Une réponse juridique est tout aussi importante. A cet égard, la loi du 29 janvier 2021 visant à définir et protéger le patrimoine sensoriel des campagnes françaises, adoptée à l’unanimité par l’Assemblée nationale et le Sénat, constitue un premier pas. Elle part du constat que les maires de communes rurales sont confrontés à de nombreux conflits de voisinage entre agriculteurs et riverains, du fait des sons et odeurs inhérents à la campagne et à l’exercice d’activités agricoles.

. Cette loi offre d’ailleurs aux régions la faculté de mettre en place un inventaire répertoriant les sons et odeurs caractéristiques de « l’identité culturelle » de chaque territoire, et dont la rédaction permettra de cartographier et protéger en amont nos agriculteurs de potentiels litiges. Encore faut-il que les régions, aidées par l’Etat, disposent des financements et des équipes qualifiées pour réaliser ce travail titanesque. « L’inventaire servira de première base pour un dialogue constructif entre élus locaux et administrés, qu’il s’agisse d’habitants de longue date, de nouveaux arrivants ou de personnes de passage », comme le rappelle maître Timothée Dufour, avocat de nombreux agriculteurs.

Une réponse pratique, enfin, en multipliant les échanges entre ruraux et urbains. Les journées portes ouvertes, pour expliquer aux nouveaux arrivants ce que sont une exploitation agricole et ses contraintes, et les chartes de bon voisinage sont autant d’instruments au service du règlement à l’amiable de litiges qui peuvent survenir à tout moment.

Aujourd’hui, la multiplication de recours à l’encontre des agriculteurs témoignent de la volonté d’une poignée d’intolérants d’aseptiser la campagne et de la mettre sous Cellophane. C’est inadmissible ! Nous, sénateurs, sommes engagés depuis longtemps pour rassurer et conforter nos agriculteurs dans l’exercice de leurs activités. Après cinq années d’inertie et de la laxisme face aux agressions subies par nos agriculteurs, nous attendons du président de la République et de son nouveau ministre de l’Agriculture le même engagement, non au travers de belles paroles mais par des actes.
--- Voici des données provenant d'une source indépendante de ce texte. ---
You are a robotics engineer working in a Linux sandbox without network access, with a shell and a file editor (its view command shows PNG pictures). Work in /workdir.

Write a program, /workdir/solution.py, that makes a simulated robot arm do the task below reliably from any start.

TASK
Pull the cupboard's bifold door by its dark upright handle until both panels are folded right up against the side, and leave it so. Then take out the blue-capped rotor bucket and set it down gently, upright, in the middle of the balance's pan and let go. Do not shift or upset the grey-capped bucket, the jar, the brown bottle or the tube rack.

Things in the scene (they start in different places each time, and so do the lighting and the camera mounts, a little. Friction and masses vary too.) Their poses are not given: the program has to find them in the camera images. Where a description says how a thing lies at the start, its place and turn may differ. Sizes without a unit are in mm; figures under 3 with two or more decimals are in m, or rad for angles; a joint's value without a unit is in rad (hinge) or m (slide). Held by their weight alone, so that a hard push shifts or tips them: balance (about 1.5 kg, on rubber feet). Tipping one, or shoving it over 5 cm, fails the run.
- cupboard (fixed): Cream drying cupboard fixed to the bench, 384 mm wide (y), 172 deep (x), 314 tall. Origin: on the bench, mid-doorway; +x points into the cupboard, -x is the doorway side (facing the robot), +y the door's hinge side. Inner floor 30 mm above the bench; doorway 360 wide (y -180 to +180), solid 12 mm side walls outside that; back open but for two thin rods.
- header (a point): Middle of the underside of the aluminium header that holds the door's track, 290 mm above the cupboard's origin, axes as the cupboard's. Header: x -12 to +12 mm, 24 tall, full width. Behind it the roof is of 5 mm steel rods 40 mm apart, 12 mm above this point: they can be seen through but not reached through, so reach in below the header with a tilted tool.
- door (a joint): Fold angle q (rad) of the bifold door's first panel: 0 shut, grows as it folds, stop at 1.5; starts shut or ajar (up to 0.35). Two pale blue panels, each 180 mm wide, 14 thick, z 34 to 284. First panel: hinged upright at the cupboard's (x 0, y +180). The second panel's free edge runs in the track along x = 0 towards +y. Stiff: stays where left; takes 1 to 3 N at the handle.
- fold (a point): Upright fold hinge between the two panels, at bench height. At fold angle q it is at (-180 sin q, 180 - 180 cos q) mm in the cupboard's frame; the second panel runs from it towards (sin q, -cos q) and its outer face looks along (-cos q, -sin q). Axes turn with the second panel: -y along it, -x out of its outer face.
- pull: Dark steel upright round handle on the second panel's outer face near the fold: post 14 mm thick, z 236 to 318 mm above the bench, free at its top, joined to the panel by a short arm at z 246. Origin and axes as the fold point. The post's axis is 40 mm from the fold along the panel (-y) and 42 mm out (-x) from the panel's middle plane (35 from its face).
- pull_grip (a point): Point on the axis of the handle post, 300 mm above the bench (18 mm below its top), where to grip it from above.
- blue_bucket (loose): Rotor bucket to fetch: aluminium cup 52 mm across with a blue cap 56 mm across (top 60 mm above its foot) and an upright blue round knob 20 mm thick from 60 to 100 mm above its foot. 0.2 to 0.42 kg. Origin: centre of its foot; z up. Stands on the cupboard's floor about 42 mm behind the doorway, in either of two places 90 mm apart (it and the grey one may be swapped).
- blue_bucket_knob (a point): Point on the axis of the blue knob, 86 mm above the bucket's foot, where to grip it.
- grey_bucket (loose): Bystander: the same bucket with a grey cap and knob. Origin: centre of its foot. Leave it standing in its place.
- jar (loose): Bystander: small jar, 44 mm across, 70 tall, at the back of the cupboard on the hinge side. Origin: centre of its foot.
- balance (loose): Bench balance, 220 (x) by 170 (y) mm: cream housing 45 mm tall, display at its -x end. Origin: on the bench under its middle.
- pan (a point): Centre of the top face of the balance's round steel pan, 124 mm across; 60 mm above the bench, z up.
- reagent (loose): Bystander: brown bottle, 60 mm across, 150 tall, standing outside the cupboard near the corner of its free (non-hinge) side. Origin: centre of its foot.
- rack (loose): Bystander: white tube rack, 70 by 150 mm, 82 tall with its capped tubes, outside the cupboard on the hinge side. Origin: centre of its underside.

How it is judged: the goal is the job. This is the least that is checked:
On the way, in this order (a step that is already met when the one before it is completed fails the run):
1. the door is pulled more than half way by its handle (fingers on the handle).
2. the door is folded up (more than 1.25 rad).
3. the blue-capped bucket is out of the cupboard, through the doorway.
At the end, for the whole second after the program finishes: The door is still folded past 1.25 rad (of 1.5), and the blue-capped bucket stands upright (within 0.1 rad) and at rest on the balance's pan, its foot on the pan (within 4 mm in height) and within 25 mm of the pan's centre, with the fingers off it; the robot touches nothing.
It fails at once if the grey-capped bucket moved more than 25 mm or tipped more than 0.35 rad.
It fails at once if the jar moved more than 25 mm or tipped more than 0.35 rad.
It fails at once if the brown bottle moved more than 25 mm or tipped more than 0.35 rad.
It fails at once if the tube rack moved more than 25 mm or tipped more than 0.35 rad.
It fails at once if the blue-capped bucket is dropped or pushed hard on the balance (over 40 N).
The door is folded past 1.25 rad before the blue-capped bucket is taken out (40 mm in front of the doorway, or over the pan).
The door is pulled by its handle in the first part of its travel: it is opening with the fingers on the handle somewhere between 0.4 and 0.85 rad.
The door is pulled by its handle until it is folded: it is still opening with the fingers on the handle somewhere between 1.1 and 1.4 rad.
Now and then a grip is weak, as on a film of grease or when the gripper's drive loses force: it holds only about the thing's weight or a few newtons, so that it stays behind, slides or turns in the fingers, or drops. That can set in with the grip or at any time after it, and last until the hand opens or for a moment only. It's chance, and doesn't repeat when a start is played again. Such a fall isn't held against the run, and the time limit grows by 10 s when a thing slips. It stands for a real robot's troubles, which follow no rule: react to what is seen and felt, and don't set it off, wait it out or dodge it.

Être agriculteur est un métier difficile mais peut-être aussi l’un des plus beaux et des plus essentiels à la vie humaine puisqu’il touche à notre alimentation, donc aussi à notre santé. Nous nourrir est leur métier, les protéger est notre devoir !

Christine Bonfanti-Dossat est sénatrice du Lot-et-Garonne, Laurent Duplomb sénateur de Haute-Loire.
Cette tribune est également signée par les sénateurs Henri Leroy, Valérie Boyer, Gilbert Bouchet, Claudine Thomas, Jean-Pierre Vogel, Laurence Muller-Bronn, Olivier Paccaud, Sylviane Noel, Jérôme Bascher, Christian Klinger, Toine Bourrat, Martine Berthet, Joëlle Garriaud-Maylam, Viviane Malet, Laurent Burgoa, Etienne Blanc, Daniel Laurent, Sylvie Goy-Chavent, Pascale Gruny, Bruno Retailleau, Brigitte Micouleau, Pierre Cuypers, Anne Chain-Larché, Marta de Cidrac, Kristina Pluchet, Béatrice Gosselin, Alain Houpert, Brigitte Lherbier, Alexandra Borchio-Fontimp, Sébastien Meurant, Alain Joyandet, Bernard Fournier, Jean-Claude Anglars, Antoine Lefèvre, Gilbert Favreau, Laurence Garnier, Christophe-André Frassa, Fabien Genet, Alain Chatillon, Yves Bouloux, Florence Lassarade et Bruno Belin.